FWIW, I would go with values-as-parameters, as suggested by @helgee; but, again, just as an initial implementation, not something exposed by the API.

Sorry, I was being unclear. I was not actually suggesting it. In the PR linked above we moved away from values-as-parameters and toward the concrete-field approach. After using values-as-parameters for about a year in AstroTime.jl and AstroBase.jl, I had the feeling that I was working “against the grain of the language”. And it seems to me that (pre-)compile times which are becoming a problem for the aforementioned packages have improved but I actually do not have data.

In the end, this is very subjective and @Bernard_GODARD and I were hoping for some objective information about the consequences of each approach.

In terms of API design, it does not matter at all for AstroTime.jl IMHO. An ancient unreleased version used abstract types whereas the previous release (v0.3) used values-as-parameters and the most recent release (v0.4) uses concrete fields but the user-facing API is virtually unchanged.
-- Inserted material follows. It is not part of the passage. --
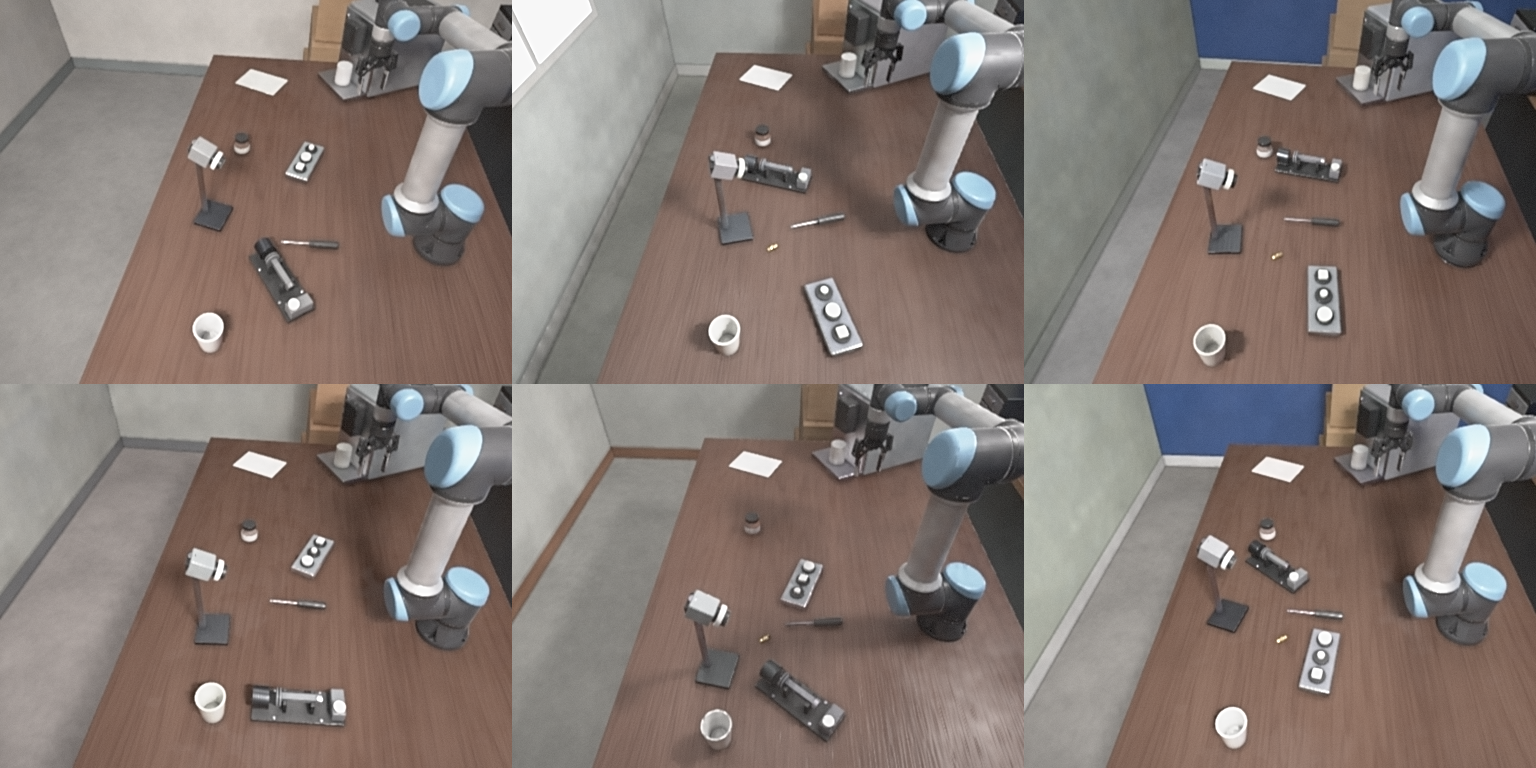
I’d suggest CEpoch. I discussed this in ConstructionBase.jl documentation that types like this compose well without defining any special methods and ConstructionBase.jl API works even without depending on it. It means that types like this work with packages using ConstructionBase.jl API.

2 Likes

Thank you all for your feedback @DNF, @Tamas_Papp, @tkf. Looking at Distributions.jl as recommended by @DNF I can see that instances of singleton types are being used as in option 2. And according to @tkf documentation in ConstructionBase.jl , it is also recommended that those singleton instances are stored as record in the parameterized struct as in CEpoch. This corresponds to the current AstroTime implementation by @helgee.